At second glance, however, Roberts, in seeking to specify which kinds of agency courts were kosher and which weren’t, seemed to give the NLRB an out. He cited the Court’s 1937 ruling in Jones & Laughlin Steel—the decision that upheld the newly enacted National Labor Relations Act—as making clear that the kinds of rulings delivered by the NLRB’s administrative bodies were exempt from his decision. The NLRB’s rulings deal with the "unfair labor practices" specified in the NLRA, which are not themselves the subject of other laws that would come before the courts. Roberts may have concluded that the Court’s standing with the public was already so dismal that a decision that effectively
defanged unions—whose standing with the public is at a 50-year high—wasn’t a particularly politic move. The current NLRB general counsel, Jennifer Abruzzo, has been working to speed up the Board’s remedies for the particular unfair labor practice that employers customarily use to deter their workers’ unionization campaigns: illegally firing the most pro-union workers.
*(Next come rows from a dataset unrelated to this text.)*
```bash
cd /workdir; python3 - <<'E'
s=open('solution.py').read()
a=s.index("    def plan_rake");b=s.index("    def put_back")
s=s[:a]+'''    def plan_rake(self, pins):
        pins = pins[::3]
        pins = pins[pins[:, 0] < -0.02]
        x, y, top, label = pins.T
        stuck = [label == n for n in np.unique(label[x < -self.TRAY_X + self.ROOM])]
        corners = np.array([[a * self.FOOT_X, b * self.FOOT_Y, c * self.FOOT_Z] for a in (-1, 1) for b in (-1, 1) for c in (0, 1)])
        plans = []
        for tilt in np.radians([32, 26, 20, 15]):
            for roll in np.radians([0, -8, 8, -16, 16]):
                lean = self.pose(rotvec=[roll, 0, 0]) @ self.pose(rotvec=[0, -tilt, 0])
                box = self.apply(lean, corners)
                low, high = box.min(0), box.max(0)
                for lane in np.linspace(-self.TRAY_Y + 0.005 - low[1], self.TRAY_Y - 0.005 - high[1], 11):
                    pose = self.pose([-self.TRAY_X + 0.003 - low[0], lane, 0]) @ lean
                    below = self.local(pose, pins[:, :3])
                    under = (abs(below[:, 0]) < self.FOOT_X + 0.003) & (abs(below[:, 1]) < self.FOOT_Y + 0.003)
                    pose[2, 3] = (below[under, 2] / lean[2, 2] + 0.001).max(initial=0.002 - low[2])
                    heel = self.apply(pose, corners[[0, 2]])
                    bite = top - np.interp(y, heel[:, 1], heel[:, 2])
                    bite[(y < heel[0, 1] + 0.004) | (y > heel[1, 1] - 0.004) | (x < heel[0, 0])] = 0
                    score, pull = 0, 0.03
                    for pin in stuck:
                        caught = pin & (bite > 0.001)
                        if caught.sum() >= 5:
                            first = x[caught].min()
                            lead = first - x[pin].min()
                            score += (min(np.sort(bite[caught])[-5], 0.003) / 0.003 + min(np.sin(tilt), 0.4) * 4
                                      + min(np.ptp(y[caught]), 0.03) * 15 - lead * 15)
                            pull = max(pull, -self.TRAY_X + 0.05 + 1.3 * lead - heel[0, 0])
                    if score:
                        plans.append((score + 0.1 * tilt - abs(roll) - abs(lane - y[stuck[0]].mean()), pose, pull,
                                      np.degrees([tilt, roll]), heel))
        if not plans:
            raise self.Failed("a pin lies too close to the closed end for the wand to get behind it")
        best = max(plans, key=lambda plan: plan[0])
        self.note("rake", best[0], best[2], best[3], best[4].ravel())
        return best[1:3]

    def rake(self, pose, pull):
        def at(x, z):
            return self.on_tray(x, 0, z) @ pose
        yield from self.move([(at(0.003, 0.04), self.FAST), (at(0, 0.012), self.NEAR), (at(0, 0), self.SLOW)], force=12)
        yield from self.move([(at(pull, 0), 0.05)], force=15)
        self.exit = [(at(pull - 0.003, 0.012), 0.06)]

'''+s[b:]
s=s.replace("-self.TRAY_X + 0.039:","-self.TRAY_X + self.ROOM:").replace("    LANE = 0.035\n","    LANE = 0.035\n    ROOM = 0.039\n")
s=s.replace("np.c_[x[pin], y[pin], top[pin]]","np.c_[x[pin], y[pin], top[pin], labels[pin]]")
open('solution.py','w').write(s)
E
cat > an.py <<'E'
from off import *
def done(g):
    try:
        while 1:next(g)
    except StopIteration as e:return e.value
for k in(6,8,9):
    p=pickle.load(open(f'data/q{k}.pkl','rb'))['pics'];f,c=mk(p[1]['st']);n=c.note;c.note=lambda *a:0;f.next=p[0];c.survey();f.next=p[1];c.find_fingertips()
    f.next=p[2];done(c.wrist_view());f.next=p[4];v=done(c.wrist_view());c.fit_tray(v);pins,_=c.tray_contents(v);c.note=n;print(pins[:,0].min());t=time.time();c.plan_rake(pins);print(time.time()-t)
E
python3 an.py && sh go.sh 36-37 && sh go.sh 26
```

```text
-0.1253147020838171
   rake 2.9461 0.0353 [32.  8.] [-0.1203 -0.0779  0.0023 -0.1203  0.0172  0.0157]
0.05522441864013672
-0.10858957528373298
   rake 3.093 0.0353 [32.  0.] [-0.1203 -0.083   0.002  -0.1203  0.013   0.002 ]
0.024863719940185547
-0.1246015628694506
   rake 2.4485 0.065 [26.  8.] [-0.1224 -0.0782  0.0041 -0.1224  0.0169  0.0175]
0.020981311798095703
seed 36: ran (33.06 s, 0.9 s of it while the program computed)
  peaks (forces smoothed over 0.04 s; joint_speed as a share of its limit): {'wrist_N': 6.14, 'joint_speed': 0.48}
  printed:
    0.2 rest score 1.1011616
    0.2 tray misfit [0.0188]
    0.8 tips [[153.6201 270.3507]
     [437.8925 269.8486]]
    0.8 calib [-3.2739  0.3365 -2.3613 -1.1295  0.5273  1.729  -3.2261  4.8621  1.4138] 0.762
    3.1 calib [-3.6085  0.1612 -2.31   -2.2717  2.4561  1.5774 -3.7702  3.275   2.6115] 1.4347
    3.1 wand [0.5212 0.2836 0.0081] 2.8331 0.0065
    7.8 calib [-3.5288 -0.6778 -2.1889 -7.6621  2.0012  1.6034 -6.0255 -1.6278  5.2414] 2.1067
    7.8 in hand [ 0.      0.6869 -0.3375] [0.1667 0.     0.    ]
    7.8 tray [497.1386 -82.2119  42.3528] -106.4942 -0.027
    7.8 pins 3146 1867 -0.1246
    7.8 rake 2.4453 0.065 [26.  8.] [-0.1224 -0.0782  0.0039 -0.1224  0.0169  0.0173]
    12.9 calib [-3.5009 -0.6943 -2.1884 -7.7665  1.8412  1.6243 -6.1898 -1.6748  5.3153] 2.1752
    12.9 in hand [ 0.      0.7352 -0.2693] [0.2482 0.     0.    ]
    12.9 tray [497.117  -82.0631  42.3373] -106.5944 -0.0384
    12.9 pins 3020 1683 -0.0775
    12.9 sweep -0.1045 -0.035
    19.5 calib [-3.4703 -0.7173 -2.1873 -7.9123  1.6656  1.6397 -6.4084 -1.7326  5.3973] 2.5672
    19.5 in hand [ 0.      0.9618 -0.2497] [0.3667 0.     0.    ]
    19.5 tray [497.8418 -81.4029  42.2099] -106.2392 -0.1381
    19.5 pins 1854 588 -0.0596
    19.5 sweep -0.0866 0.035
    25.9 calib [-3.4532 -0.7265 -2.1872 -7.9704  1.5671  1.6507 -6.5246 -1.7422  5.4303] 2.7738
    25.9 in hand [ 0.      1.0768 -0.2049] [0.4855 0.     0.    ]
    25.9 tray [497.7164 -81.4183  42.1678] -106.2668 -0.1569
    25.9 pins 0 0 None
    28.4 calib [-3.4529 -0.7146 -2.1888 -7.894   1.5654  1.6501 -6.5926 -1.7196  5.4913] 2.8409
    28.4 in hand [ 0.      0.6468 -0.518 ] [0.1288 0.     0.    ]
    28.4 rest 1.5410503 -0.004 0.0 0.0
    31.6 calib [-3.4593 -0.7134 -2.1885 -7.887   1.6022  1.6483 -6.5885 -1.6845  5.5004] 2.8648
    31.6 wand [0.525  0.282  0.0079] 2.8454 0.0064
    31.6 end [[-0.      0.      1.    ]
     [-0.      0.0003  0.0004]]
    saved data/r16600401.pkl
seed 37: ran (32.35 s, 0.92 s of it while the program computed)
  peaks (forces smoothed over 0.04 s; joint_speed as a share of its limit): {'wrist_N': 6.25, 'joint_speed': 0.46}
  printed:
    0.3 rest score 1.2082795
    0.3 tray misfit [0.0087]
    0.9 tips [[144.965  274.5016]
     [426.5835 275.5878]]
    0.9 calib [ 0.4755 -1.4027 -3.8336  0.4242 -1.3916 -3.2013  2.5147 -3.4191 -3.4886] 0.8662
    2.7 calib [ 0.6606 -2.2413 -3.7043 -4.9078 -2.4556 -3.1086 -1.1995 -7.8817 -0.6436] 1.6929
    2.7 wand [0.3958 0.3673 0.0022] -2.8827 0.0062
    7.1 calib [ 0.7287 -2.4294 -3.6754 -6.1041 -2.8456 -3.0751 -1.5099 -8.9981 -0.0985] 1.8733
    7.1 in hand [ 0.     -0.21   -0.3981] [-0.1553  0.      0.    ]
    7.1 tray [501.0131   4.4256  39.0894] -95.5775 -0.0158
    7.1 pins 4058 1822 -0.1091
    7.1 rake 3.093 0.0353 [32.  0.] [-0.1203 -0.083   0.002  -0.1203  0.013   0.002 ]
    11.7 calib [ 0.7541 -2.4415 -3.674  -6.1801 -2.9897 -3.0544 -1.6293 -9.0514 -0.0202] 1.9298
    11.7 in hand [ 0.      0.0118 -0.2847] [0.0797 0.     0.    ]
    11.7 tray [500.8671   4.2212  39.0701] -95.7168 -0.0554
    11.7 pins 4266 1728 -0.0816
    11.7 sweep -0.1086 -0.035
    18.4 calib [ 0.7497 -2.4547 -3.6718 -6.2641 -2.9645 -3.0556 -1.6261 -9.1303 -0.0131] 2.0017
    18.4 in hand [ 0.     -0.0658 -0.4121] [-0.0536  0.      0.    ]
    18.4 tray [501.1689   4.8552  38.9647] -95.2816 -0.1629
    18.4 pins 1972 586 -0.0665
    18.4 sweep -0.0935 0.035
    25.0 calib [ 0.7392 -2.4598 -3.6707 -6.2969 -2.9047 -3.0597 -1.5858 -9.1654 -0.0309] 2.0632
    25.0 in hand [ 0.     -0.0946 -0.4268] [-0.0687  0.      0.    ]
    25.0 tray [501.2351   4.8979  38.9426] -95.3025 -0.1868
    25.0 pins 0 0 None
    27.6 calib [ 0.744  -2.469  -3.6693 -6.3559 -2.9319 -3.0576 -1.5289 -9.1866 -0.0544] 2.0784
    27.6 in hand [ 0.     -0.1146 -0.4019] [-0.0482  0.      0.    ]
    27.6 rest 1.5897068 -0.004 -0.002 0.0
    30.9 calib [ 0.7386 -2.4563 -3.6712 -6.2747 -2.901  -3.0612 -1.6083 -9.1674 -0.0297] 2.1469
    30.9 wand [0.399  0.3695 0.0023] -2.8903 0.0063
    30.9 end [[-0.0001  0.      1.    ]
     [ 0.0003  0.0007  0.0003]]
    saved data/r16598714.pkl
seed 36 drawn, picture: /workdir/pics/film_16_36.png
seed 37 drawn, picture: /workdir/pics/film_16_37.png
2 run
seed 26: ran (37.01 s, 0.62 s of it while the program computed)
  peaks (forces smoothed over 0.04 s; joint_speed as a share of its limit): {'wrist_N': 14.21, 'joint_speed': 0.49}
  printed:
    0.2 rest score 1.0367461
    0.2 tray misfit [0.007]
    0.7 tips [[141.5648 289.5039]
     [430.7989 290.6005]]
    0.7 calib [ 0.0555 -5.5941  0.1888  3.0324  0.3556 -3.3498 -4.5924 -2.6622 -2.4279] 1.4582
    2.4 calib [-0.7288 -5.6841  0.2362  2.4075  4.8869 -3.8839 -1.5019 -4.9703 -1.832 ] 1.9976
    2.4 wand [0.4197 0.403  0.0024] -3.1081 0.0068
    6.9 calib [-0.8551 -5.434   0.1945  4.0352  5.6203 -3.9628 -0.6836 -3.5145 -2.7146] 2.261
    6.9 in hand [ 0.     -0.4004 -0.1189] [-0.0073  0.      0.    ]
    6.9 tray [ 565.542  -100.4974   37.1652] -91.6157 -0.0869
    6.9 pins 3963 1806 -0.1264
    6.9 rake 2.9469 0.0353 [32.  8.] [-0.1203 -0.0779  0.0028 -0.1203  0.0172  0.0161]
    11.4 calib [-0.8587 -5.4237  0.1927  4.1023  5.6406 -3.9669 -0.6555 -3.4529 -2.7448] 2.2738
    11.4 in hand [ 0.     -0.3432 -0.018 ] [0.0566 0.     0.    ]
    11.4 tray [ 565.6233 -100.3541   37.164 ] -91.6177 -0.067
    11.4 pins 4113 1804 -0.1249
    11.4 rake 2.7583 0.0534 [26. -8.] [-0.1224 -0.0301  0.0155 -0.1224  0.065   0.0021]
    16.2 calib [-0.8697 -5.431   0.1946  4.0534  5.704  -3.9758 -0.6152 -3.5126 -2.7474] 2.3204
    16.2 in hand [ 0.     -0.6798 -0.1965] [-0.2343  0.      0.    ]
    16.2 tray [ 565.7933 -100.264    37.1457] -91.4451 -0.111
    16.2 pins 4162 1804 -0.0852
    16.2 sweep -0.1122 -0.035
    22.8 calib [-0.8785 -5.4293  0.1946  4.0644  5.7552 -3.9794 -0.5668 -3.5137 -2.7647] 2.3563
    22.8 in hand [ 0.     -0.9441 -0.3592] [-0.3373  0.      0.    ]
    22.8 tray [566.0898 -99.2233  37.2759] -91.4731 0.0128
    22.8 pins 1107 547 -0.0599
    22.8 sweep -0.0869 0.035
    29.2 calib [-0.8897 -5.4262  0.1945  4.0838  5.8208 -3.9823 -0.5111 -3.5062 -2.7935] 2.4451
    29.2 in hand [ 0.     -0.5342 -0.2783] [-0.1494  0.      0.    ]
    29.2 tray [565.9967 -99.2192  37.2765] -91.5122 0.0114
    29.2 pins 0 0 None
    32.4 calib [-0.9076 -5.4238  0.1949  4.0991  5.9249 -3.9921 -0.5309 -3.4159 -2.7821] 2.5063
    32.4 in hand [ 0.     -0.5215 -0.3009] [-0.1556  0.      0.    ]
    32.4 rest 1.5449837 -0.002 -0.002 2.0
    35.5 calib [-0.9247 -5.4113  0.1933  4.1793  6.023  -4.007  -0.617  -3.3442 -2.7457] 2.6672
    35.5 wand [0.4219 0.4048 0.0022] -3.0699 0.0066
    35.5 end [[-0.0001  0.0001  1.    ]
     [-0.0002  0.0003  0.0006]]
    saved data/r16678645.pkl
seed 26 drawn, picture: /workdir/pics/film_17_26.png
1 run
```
The NLRA’s remediation, should the employer be found guilty, requires the rehiring of the fired worker(s)—which, if done promptly, could keep the union drive going, perhaps even boosting its prospects. Should
those cases be shifted to the courts, however, the time elapsed before a decision could come down would surely be so long that the unionization campaign would likely have long since ceased to exist—thereby effectively blocking workers’ right to collective bargaining. But Roberts’s apparent NLRB exemption in his decision may not be the Court’s final word. The Court still has one more case to rule on in this session that could weaken all regulatory agencies (and enlarge the powers of the Court). The lawsuit brought by Elon Musk’s and Jeff Bezos’s companies challenges the NLRA
on somewhat different grounds, that of the Board wearing too many hats (the affront to their own sovereignty and the disdain with which the world’s richest men view their workers’ attempt to gain some modicum of workplace power and security are surely the de facto cause, but not the de jure). And nothing in the history of this Court, and particularly Alito’s ability to push it to extremes in weakening the rights of women and workers, should inspire any confidence that it won’t be coming for the NLRB in future sessions. So did American workers dodge a bullet today? They may well
have, but others are still flying around.